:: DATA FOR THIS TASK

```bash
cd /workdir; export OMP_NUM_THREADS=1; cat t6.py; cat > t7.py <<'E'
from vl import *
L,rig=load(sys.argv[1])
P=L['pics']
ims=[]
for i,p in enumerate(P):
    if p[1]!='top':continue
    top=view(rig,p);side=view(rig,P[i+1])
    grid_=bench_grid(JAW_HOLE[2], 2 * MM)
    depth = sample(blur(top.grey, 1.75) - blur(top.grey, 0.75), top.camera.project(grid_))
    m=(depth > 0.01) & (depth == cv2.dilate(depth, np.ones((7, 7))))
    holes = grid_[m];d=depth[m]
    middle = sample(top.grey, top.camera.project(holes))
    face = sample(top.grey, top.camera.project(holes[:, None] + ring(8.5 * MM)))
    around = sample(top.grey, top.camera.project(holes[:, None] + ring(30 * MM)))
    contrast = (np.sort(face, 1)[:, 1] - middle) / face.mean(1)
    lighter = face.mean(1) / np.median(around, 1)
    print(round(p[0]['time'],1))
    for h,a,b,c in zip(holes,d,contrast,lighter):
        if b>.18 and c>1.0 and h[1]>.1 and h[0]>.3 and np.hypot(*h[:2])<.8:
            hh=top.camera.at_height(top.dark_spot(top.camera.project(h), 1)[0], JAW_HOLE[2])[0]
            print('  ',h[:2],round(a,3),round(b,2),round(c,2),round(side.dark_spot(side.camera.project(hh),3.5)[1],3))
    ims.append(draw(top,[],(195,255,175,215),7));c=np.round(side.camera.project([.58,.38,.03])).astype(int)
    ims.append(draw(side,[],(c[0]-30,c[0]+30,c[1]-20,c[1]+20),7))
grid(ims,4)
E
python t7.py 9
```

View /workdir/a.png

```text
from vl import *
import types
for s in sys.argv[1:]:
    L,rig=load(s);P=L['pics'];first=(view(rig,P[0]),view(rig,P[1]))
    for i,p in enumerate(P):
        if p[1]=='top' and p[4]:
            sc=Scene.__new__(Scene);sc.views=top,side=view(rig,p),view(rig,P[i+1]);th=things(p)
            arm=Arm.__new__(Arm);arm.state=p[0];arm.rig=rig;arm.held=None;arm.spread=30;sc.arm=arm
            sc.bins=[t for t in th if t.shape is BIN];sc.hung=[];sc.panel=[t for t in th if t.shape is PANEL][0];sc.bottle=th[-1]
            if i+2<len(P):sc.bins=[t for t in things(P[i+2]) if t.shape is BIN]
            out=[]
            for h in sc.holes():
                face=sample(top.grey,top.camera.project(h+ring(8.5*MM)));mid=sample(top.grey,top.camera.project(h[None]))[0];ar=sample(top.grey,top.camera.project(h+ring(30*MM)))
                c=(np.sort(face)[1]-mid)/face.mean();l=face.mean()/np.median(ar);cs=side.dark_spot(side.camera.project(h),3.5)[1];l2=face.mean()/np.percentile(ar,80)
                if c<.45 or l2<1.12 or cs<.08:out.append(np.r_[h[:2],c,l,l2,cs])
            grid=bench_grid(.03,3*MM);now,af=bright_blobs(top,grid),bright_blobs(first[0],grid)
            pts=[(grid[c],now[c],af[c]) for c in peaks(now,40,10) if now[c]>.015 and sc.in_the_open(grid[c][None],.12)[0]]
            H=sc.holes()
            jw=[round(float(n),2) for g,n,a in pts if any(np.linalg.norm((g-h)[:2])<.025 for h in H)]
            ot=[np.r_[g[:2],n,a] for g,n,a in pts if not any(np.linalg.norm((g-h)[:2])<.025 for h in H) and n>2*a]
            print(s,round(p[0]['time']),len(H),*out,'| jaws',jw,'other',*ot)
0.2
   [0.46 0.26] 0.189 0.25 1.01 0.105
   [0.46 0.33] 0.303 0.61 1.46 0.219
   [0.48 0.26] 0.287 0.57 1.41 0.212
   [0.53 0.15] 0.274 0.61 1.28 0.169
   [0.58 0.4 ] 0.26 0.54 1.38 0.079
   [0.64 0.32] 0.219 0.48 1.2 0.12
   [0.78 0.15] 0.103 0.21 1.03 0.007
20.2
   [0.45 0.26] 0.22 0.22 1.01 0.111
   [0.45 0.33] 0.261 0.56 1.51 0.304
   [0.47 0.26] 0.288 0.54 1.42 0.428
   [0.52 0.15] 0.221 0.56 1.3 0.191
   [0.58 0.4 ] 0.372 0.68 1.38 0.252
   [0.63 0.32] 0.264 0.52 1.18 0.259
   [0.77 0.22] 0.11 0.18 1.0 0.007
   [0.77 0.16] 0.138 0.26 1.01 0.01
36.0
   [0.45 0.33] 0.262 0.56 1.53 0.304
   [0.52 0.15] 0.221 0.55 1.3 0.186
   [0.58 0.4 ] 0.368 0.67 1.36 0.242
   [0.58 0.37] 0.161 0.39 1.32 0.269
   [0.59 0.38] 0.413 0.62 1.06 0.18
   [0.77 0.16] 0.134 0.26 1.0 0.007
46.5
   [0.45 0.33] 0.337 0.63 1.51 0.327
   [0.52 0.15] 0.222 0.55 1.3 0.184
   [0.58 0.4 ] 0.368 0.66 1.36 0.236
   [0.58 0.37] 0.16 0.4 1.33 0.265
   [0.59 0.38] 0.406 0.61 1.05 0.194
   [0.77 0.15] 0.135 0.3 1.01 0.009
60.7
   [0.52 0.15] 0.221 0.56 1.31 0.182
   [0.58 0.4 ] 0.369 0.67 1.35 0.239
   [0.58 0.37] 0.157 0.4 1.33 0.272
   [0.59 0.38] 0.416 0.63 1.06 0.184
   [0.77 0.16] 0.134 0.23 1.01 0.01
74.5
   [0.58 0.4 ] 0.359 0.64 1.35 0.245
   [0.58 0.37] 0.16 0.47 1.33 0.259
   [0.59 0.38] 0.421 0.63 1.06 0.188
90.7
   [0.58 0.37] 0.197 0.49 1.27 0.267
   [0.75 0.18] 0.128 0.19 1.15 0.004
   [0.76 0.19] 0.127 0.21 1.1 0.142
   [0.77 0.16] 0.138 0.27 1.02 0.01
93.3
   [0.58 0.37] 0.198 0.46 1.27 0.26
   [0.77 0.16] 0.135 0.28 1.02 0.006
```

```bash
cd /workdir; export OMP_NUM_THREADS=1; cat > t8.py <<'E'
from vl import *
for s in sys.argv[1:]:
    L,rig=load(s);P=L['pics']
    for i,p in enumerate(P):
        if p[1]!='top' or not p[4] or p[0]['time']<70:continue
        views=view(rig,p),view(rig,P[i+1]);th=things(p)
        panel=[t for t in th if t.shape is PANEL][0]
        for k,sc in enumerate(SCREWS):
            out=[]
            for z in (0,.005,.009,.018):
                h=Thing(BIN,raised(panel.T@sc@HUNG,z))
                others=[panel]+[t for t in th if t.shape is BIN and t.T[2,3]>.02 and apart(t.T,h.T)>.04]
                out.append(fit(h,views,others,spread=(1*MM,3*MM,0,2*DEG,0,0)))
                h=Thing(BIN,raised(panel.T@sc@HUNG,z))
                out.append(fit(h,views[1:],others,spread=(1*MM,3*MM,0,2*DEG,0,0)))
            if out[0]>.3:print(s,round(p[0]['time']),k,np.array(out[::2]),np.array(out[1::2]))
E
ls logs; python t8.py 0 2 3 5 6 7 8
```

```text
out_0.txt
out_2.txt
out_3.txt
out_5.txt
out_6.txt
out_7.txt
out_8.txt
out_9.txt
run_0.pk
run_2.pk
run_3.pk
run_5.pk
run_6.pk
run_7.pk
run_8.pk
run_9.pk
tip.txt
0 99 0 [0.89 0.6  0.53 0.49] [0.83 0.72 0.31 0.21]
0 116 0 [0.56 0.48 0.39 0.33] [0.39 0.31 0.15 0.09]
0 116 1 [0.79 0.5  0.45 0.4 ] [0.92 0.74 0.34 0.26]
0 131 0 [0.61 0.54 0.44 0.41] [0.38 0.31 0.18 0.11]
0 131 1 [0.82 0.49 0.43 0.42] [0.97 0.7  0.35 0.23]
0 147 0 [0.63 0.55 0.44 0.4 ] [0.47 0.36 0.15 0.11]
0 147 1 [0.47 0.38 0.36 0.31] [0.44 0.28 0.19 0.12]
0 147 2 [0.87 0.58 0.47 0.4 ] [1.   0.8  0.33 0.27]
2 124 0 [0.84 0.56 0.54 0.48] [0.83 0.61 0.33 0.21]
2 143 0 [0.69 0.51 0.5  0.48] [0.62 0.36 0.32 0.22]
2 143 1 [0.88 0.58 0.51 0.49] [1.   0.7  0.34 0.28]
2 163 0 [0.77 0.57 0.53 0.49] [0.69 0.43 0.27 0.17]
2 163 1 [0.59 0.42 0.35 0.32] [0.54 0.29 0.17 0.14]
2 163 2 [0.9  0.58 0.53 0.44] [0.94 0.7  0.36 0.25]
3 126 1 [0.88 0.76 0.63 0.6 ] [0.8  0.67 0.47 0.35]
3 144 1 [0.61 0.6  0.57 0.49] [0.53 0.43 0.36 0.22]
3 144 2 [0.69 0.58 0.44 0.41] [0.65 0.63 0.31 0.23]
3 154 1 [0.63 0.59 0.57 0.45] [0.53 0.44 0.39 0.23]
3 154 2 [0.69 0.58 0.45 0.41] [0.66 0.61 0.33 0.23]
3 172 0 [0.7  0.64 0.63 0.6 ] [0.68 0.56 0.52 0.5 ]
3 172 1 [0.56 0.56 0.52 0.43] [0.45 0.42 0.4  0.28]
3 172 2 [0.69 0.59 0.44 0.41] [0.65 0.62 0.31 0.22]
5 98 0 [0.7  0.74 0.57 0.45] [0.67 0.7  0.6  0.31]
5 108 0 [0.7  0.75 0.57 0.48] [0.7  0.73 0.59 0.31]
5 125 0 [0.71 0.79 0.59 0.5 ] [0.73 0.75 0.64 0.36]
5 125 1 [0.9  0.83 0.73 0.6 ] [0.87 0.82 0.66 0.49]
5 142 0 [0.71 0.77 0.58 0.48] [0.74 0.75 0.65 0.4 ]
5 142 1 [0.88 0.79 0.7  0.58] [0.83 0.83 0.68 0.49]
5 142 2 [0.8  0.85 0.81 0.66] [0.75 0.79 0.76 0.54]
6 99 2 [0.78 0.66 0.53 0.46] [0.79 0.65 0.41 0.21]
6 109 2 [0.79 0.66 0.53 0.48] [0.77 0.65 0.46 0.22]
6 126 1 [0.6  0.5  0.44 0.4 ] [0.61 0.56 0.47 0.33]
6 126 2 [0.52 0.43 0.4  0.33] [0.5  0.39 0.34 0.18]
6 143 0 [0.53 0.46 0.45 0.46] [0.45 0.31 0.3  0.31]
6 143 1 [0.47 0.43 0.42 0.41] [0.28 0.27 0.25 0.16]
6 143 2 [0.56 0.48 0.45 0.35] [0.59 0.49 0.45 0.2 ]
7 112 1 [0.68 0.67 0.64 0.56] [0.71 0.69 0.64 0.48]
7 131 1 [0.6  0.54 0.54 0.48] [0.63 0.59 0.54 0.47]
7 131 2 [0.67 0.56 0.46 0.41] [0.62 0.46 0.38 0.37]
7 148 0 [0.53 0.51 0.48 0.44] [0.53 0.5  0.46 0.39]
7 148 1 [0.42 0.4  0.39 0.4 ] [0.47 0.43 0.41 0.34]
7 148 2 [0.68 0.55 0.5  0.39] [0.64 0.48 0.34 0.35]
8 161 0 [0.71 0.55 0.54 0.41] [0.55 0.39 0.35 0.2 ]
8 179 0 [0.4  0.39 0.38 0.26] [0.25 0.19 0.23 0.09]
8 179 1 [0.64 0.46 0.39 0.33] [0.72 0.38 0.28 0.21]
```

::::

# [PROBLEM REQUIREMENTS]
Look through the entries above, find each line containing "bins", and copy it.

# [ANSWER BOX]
            sc.bins=[t for t in th if t.shape is BIN];sc.hung=[];sc.panel=[t for t in th if t.shape is PANEL][0];sc.bottle=th[-1]
            if i+2<len(P):sc.bins=[t for t in things(P[i+2]) if t.shape is BIN]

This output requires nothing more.